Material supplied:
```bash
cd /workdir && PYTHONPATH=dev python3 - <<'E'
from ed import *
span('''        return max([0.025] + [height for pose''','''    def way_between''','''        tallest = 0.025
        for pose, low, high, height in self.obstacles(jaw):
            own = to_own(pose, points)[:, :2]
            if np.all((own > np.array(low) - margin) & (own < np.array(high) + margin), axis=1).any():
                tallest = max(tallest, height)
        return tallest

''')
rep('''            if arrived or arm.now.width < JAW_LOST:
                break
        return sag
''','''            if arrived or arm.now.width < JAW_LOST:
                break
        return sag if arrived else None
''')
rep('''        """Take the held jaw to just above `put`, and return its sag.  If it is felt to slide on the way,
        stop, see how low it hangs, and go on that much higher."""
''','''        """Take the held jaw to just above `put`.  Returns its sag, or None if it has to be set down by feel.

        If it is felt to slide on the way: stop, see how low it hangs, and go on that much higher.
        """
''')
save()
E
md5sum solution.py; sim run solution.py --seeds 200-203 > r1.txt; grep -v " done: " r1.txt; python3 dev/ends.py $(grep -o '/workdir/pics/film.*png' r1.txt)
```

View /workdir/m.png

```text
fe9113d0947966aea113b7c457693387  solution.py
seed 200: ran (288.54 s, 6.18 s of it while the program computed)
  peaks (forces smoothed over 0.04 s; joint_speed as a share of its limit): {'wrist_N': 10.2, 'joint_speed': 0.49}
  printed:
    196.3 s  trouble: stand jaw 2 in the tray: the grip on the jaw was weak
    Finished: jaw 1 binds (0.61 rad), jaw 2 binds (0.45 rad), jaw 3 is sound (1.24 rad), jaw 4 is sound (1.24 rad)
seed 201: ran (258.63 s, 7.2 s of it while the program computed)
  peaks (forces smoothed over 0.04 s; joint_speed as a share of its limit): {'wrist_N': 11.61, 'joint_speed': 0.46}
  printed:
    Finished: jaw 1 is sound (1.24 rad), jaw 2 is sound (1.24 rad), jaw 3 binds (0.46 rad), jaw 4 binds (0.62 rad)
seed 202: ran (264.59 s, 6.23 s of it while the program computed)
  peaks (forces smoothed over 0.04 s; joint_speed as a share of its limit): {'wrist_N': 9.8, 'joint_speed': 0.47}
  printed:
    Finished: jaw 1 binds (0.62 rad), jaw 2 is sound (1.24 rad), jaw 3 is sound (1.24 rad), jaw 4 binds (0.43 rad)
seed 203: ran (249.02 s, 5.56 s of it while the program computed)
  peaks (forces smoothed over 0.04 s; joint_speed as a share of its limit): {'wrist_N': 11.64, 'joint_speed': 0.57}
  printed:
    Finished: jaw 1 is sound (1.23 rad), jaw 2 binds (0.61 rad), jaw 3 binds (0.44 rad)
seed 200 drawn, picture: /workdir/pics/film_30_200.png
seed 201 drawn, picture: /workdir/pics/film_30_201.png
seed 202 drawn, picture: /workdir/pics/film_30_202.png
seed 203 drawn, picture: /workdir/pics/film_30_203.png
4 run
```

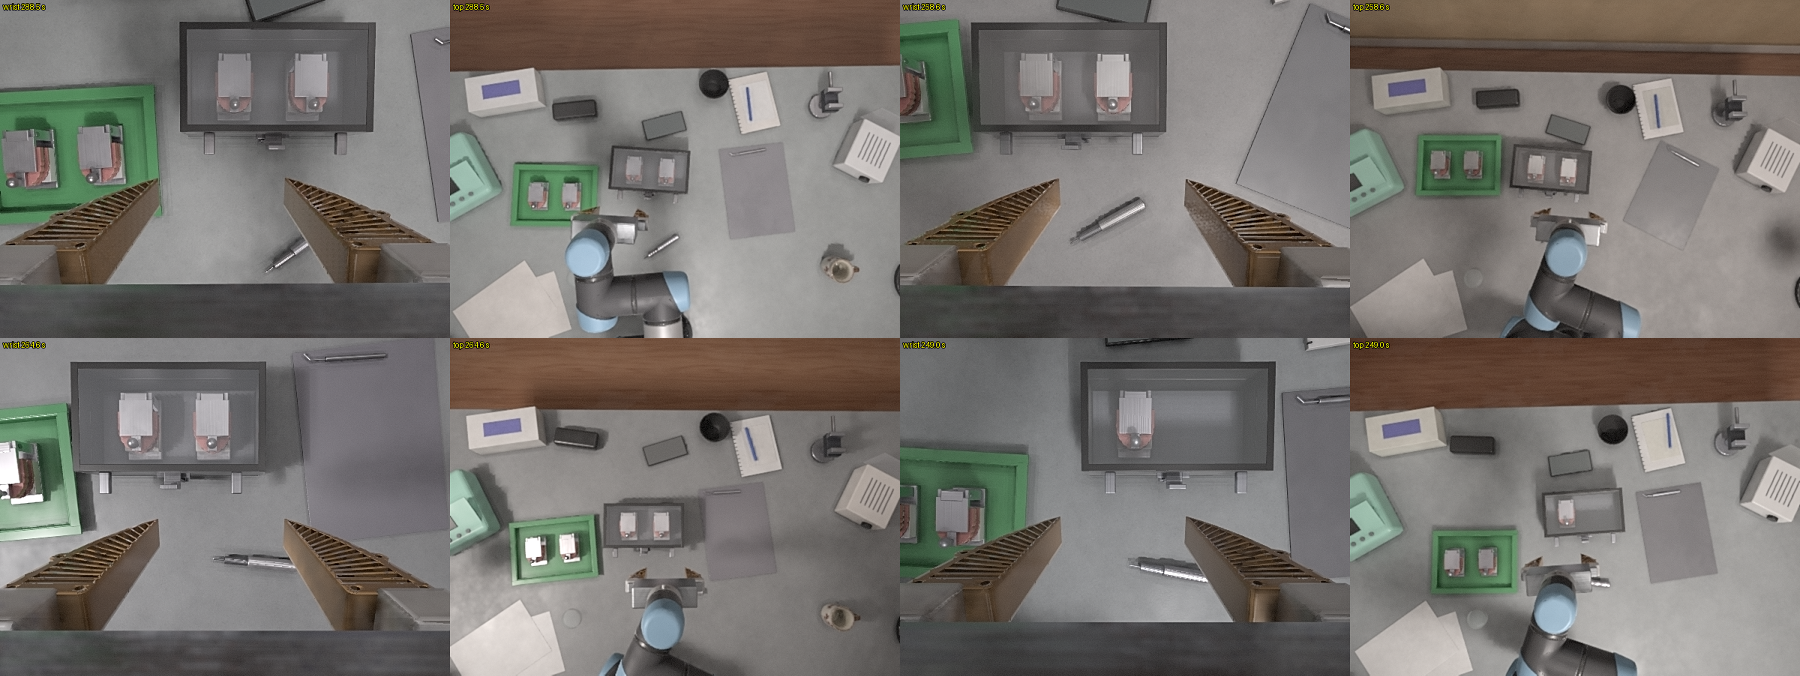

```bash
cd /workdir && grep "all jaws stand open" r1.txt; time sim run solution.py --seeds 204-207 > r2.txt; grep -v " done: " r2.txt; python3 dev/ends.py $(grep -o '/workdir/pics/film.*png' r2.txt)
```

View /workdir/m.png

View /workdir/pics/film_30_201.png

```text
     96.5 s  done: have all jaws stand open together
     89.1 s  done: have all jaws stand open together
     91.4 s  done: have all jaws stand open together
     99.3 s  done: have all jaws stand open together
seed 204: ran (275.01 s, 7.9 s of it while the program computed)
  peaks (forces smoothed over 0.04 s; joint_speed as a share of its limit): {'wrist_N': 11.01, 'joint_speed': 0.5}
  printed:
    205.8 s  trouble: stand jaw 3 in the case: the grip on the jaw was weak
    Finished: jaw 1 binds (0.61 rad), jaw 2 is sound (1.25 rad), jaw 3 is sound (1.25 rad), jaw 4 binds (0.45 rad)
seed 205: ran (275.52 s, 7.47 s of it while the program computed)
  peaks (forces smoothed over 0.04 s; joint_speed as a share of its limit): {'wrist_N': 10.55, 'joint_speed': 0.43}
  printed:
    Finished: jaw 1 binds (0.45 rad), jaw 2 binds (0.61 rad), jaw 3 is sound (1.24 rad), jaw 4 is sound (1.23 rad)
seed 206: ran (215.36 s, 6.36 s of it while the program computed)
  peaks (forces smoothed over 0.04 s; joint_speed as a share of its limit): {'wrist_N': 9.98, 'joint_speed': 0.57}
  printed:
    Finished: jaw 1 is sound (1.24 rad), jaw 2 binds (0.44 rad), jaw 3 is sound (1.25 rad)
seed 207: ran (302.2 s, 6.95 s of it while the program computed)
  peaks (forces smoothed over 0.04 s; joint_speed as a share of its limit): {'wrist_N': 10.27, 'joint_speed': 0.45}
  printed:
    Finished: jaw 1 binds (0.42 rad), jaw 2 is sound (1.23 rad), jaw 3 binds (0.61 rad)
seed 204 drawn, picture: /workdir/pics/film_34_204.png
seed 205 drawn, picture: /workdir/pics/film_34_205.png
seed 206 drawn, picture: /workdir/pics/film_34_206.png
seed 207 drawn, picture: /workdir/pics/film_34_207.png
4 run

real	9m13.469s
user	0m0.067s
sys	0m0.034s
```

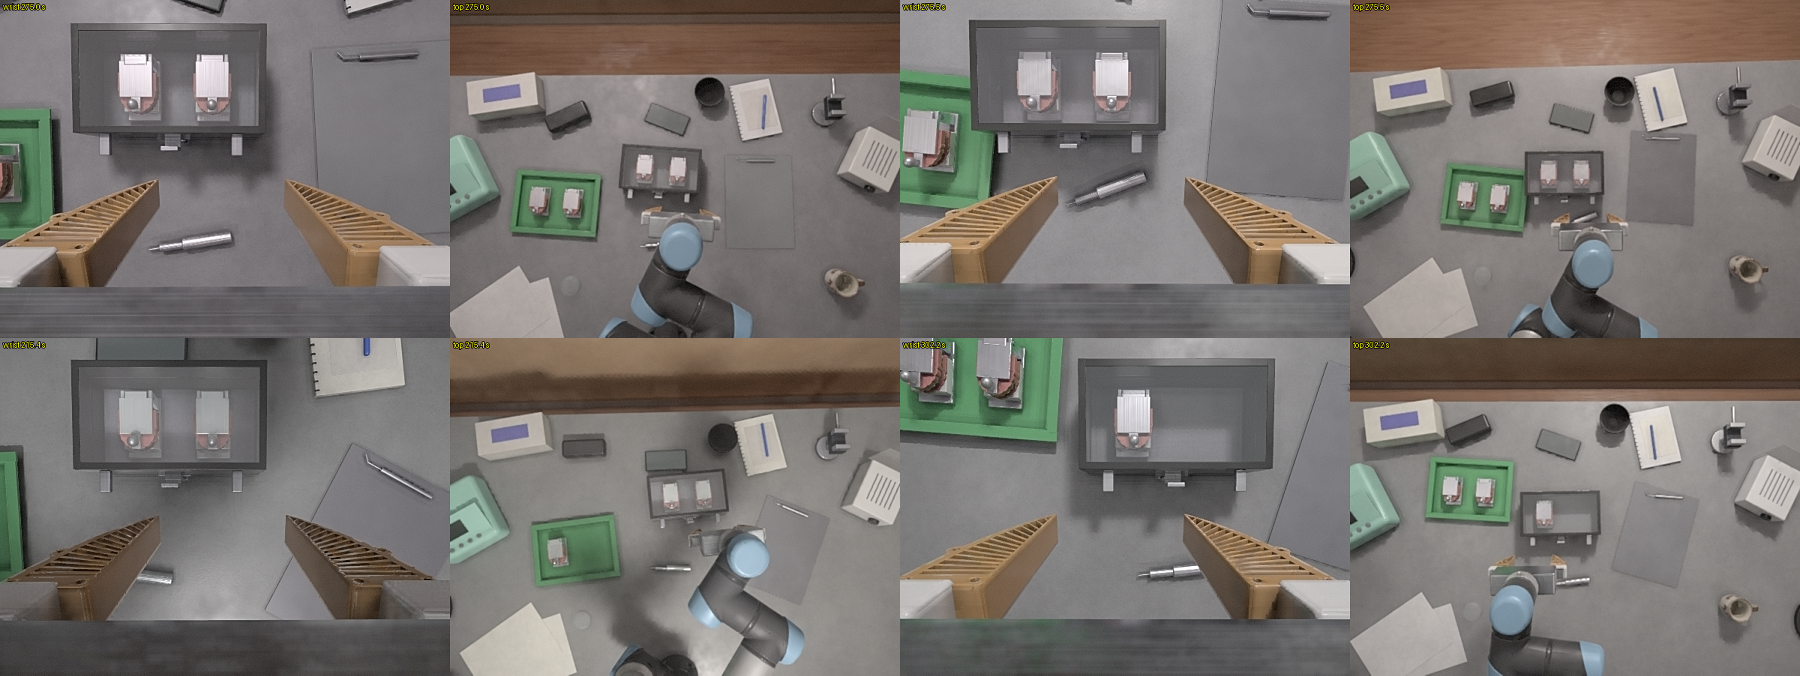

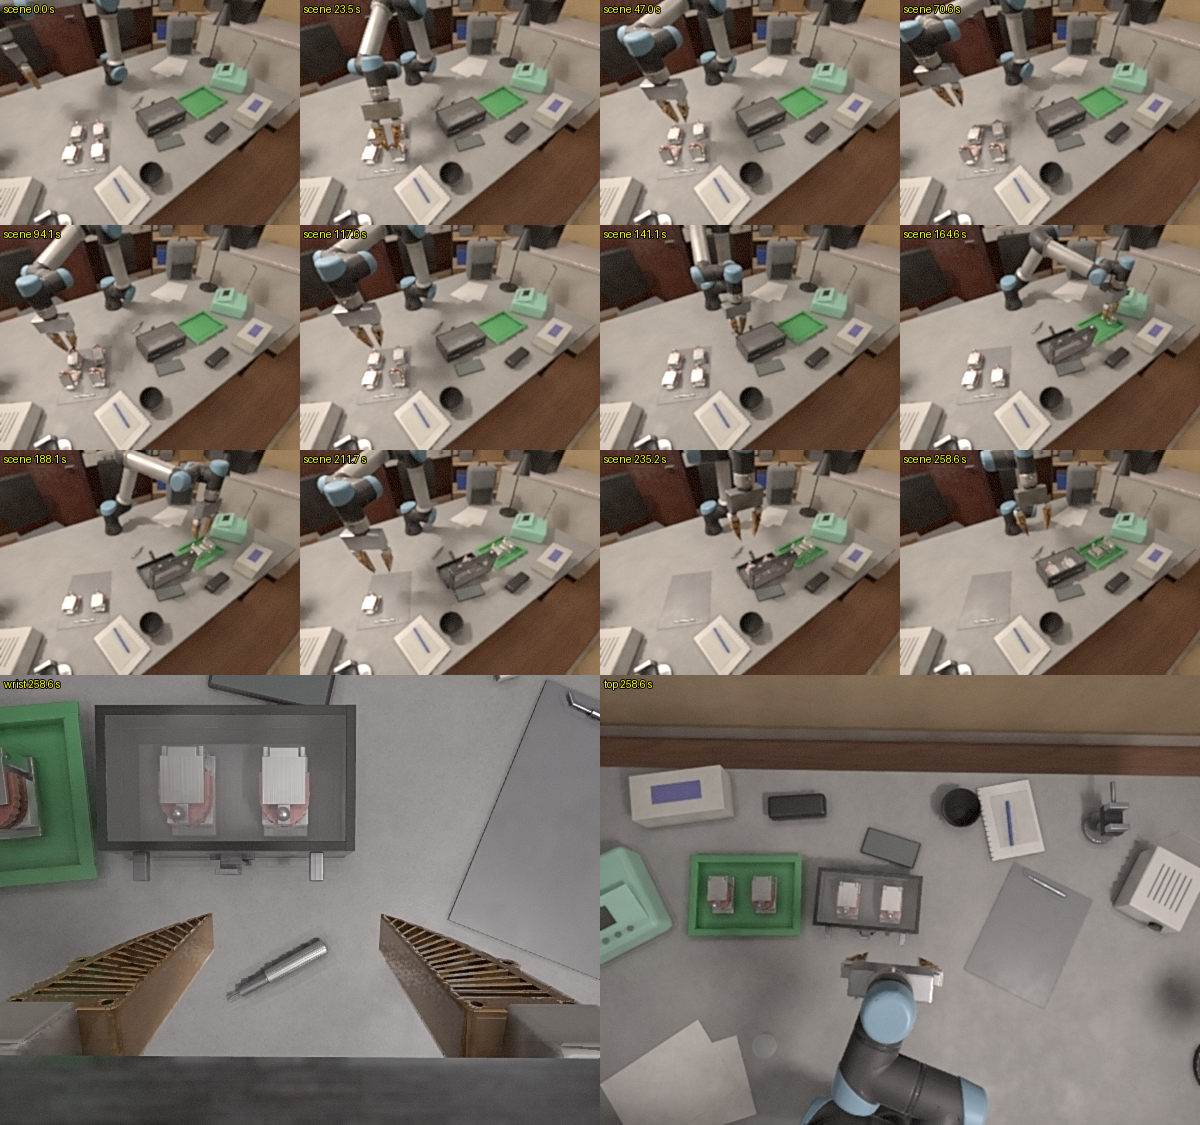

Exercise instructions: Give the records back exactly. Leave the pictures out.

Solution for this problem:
```bash
cd /workdir && PYTHONPATH=dev python3 - <<'E'
from ed import *
span('''        return max([0.025] + [height for pose''','''    def way_between''','''        tallest = 0.025
        for pose, low, high, height in self.obstacles(jaw):
            own = to_own(pose, points)[:, :2]
            if np.all((own > np.array(low) - margin) & (own < np.array(high) + margin), axis=1).any():
                tallest = max(tallest, height)
        return tallest

''')
rep('''            if arrived or arm.now.width < JAW_LOST:
                break
        return sag
''','''            if arrived or arm.now.width < JAW_LOST:
                break
        return sag if arrived else None
''')
rep('''        """Take the held jaw to just above `put`, and return its sag.  If it is felt to slide on the way,
        stop, see how low it hangs, and go on that much higher."""
''','''        """Take the held jaw to just above `put`.  Returns its sag, or None if it has to be set down by feel.

        If it is felt to slide on the way: stop, see how low it hangs, and go on that much higher.
        """
''')
save()
E
md5sum solution.py; sim run solution.py --seeds 200-203 > r1.txt; grep -v " done: " r1.txt; python3 dev/ends.py $(grep -o '/workdir/pics/film.*png' r1.txt)
```

View /workdir/m.png

```text
fe9113d0947966aea113b7c457693387  solution.py
seed 200: ran (288.54 s, 6.18 s of it while the program computed)
  peaks (forces smoothed over 0.04 s; joint_speed as a share of its limit): {'wrist_N': 10.2, 'joint_speed': 0.49}
  printed:
    196.3 s  trouble: stand jaw 2 in the tray: the grip on the jaw was weak
    Finished: jaw 1 binds (0.61 rad), jaw 2 binds (0.45 rad), jaw 3 is sound (1.24 rad), jaw 4 is sound (1.24 rad)
seed 201: ran (258.63 s, 7.2 s of it while the program computed)
  peaks (forces smoothed over 0.04 s; joint_speed as a share of its limit): {'wrist_N': 11.61, 'joint_speed': 0.46}
  printed:
    Finished: jaw 1 is sound (1.24 rad), jaw 2 is sound (1.24 rad), jaw 3 binds (0.46 rad), jaw 4 binds (0.62 rad)
seed 202: ran (264.59 s, 6.23 s of it while the program computed)
  peaks (forces smoothed over 0.04 s; joint_speed as a share of its limit): {'wrist_N': 9.8, 'joint_speed': 0.47}
  printed:
    Finished: jaw 1 binds (0.62 rad), jaw 2 is sound (1.24 rad), jaw 3 is sound (1.24 rad), jaw 4 binds (0.43 rad)
seed 203: ran (249.02 s, 5.56 s of it while the program computed)
  peaks (forces smoothed over 0.04 s; joint_speed as a share of its limit): {'wrist_N': 11.64, 'joint_speed': 0.57}
  printed:
    Finished: jaw 1 is sound (1.23 rad), jaw 2 binds (0.61 rad), jaw 3 binds (0.44 rad)
seed 200 drawn, picture: /workdir/pics/film_30_200.png
seed 201 drawn, picture: /workdir/pics/film_30_201.png
seed 202 drawn, picture: /workdir/pics/film_30_202.png
seed 203 drawn, picture: /workdir/pics/film_30_203.png
4 run
```


```bash
cd /workdir && grep "all jaws stand open" r1.txt; time sim run solution.py --seeds 204-207 > r2.txt; grep -v " done: " r2.txt; python3 dev/ends.py $(grep -o '/workdir/pics/film.*png' r2.txt)
```

View /workdir/m.png

View /workdir/pics/film_30_201.png

```text
     96.5 s  done: have all jaws stand open together
     89.1 s  done: have all jaws stand open together
     91.4 s  done: have all jaws stand open together
     99.3 s  done: have all jaws stand open together
seed 204: ran (275.01 s, 7.9 s of it while the program computed)
  peaks (forces smoothed over 0.04 s; joint_speed as a share of its limit): {'wrist_N': 11.01, 'joint_speed': 0.5}
  printed:
    205.8 s  trouble: stand jaw 3 in the case: the grip on the jaw was weak
    Finished: jaw 1 binds (0.61 rad), jaw 2 is sound (1.25 rad), jaw 3 is sound (1.25 rad), jaw 4 binds (0.45 rad)
seed 205: ran (275.52 s, 7.47 s of it while the program computed)
  peaks (forces smoothed over 0.04 s; joint_speed as a share of its limit): {'wrist_N': 10.55, 'joint_speed': 0.43}
  printed:
    Finished: jaw 1 binds (0.45 rad), jaw 2 binds (0.61 rad), jaw 3 is sound (1.24 rad), jaw 4 is sound (1.23 rad)
seed 206: ran (215.36 s, 6.36 s of it while the program computed)
  peaks (forces smoothed over 0.04 s; joint_speed as a share of its limit): {'wrist_N': 9.98, 'joint_speed': 0.57}
  printed:
    Finished: jaw 1 is sound (1.24 rad), jaw 2 binds (0.44 rad), jaw 3 is sound (1.25 rad)
seed 207: ran (302.2 s, 6.95 s of it while the program computed)
  peaks (forces smoothed over 0.04 s; joint_speed as a share of its limit): {'wrist_N': 10.27, 'joint_speed': 0.45}
  printed:
    Finished: jaw 1 binds (0.42 rad), jaw 2 is sound (1.23 rad), jaw 3 binds (0.61 rad)
seed 204 drawn, picture: /workdir/pics/film_34_204.png
seed 205 drawn, picture: /workdir/pics/film_34_205.png
seed 206 drawn, picture: /workdir/pics/film_34_206.png
seed 207 drawn, picture: /workdir/pics/film_34_207.png
4 run

real	9m13.469s
user	0m0.067s
sys	0m0.034s
```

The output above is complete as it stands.